No cabe duda de que la Residencia evoca y significa el reencuentro, la fecunda amistad y el intercambio de propuestas creativas entre Lorca y sus compañeros de generación. Federico ansiaba la residencia. No en vano llegó a declarar que si no conseguía entrar se tiraría "por el cubo de la Alhambra". Y tras grandes cartas de recomendación y con Fernando de los Ríos como padrino, entró un joven poeta y salió uno de los mejores de la historia.

Cuando Federico llegó a su habitación, nunca quiso irse. Así lo demuestra una carta que el poeta envió a sus padres el 10 de abril de 1920 donde defendía la necesidad de quedarse en aquel cuarto: 

"Yo he nacido poeta y artista como el que nace cojo, como el que nace ciego, como el que nace guapo.

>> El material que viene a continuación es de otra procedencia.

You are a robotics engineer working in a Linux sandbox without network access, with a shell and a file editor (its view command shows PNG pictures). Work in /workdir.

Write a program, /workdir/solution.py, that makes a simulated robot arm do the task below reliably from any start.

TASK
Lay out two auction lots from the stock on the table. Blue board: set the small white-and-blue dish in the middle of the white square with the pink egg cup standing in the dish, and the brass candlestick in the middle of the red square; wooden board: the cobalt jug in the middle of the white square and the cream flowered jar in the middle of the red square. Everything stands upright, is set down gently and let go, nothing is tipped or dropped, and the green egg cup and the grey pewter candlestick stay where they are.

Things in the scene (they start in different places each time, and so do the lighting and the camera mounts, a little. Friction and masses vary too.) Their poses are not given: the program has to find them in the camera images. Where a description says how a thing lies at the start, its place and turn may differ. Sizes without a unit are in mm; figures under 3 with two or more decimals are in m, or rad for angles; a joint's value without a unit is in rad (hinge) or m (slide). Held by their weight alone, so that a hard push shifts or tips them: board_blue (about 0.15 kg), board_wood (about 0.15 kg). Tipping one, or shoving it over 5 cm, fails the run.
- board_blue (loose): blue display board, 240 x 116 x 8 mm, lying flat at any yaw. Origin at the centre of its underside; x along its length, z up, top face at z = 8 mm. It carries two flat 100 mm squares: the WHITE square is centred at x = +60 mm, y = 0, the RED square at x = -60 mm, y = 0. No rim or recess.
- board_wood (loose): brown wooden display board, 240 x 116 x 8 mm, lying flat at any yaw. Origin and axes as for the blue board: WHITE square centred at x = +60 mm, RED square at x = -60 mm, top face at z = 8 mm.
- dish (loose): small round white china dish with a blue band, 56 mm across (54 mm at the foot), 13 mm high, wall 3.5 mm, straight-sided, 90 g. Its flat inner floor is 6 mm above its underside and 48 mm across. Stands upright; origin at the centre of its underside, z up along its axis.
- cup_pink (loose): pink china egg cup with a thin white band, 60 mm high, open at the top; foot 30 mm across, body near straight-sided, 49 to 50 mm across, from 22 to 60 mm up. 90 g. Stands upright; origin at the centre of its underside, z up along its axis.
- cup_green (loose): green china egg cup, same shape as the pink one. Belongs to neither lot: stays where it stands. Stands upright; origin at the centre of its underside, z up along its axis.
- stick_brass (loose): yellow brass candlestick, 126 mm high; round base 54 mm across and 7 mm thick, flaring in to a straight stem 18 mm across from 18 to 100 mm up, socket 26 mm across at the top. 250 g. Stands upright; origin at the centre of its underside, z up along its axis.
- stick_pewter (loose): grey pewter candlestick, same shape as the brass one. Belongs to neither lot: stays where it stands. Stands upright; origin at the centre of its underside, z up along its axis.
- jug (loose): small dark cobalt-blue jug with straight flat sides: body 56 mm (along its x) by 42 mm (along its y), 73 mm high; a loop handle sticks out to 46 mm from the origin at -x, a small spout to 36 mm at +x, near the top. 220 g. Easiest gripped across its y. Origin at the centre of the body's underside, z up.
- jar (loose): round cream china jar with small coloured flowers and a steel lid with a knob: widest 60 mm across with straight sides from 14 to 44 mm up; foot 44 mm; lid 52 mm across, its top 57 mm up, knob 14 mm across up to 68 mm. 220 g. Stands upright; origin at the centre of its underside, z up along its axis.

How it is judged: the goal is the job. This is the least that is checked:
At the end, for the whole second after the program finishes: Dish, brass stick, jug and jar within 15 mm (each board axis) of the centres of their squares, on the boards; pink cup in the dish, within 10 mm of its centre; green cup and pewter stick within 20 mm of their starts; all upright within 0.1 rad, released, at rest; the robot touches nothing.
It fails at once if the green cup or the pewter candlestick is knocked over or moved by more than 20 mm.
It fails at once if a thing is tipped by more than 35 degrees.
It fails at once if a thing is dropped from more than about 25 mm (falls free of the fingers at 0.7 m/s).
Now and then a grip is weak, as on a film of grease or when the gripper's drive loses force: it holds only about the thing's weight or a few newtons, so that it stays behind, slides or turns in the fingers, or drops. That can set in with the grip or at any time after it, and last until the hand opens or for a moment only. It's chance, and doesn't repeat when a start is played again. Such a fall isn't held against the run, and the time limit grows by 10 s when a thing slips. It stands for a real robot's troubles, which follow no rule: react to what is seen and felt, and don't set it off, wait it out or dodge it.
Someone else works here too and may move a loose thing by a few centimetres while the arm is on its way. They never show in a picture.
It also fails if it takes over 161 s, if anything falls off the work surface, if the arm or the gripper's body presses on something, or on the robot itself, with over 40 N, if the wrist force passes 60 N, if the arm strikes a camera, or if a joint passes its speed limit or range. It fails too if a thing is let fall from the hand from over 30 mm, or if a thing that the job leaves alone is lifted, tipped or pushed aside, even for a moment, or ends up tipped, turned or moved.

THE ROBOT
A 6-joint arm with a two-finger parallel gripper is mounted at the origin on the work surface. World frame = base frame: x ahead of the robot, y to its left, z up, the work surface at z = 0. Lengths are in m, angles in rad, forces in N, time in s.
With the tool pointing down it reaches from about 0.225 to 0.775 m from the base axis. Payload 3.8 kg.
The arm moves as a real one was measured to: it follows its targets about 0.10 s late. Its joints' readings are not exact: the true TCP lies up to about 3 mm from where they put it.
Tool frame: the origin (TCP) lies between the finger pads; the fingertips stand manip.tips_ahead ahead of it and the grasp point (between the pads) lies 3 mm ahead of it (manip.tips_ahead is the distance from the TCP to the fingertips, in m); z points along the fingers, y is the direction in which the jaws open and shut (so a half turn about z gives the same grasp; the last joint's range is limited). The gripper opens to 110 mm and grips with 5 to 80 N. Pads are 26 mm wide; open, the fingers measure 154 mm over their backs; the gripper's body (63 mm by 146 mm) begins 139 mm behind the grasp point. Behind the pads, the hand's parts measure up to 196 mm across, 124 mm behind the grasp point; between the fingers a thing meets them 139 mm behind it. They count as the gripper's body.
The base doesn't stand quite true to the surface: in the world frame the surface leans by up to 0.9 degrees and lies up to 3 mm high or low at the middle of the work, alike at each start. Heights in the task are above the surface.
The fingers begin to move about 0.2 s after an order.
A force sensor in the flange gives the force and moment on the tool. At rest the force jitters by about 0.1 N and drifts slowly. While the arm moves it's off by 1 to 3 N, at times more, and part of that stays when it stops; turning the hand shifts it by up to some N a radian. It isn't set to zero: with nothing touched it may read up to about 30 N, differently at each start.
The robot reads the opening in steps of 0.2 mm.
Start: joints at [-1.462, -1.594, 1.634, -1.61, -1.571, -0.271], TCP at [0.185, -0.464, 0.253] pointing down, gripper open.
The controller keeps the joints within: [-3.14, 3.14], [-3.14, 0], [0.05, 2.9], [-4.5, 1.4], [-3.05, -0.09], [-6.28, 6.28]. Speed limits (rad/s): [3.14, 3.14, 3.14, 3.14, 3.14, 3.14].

Dejadme las alas en su sitio."

"¿Qué hago yo ahora en Granada? Escuchar muchas tonterías, muchas discusiones (...) Aquí escribo, trabajo, leo, estudio. Este ambiente es maravilloso. Casi no salgo. (...) Pero lo más principal para no poder marcharme no son mis libros, sino que estoy en una casa de estudiantes ¡que no es ninguna fonda! (...) Yo, por más que por otra cosa te suplico que me dejes aquí (...) A mí ya no me podéis cambiar. Yo he nacido poeta y artista como el que nace cojo, como el que nace ciego, como el que nace guapo. Dejadme las alas en su sitio, que yo os respondo que volaré bien".

Así era Federico. Dicen que quién alcanzó a escuchar su voz nunca podrá olvidarla. Porque era un voz mojada, oscura y cálida, quebrada a ratos por la alegría o la pena. Y esa voz iba a veces acompañada de su risa. Aquella "risa morena", como dijo Vicente Aleixandre, que "contagiaba a todos", hasta los más secos por dentro, y que prodigaba generosamente con la fuerza natural de su radiante juventud, de su inagotable simpatía, con su ángel que a todos conquistaba. No todo era alegría en su vida. Quienes le conocieron bien supieron de sus penas, de sus "dramones" como él decía bromeando. Su vida, su expresión tan rica y tan fulgurante, un torrente de poesía, de pena y alegría, se refleja en cada una de sus obras, cartas o dibujos.

Su sobrina, Laura García Lorca, explica con emoción y ojos vidriosos el carácter tan vivo de Federico que se ve en las cartas que él enviaba a la familia desde la Residencia. El poeta contaba que su habitación "era el cuarto más solicitado de Madrid". Y hablaba también de las "borracheras" que él y sus compañeros de Generación cogían de tanto hablar, fumar y tomar té.

Los versos de Federico, aquellos que enseñaron a sus lectores a sentirse libres, a volar como los pájaros, a escuchar el canto de los chopos y a mecerse en las ramas de los olivos, todavía viven en la Residencia. Es la Residencia la que está bajo la piel de Federico García Lorca. Dejó el lugar pero nunca se desvinculó del todo. Por eso, cuando Rafael Alberti la visitó años más tarde, aseguró que Federico seguía allí "alborotando celdas y jardines". Y Alberti tenía razón. Si se cierran los ojos, todavía se puede ver a Federico, con sus libros bajo el brazo caminando por la Colina de los Chopos. Sus versos retumban en todas las esquinas de la Residencia.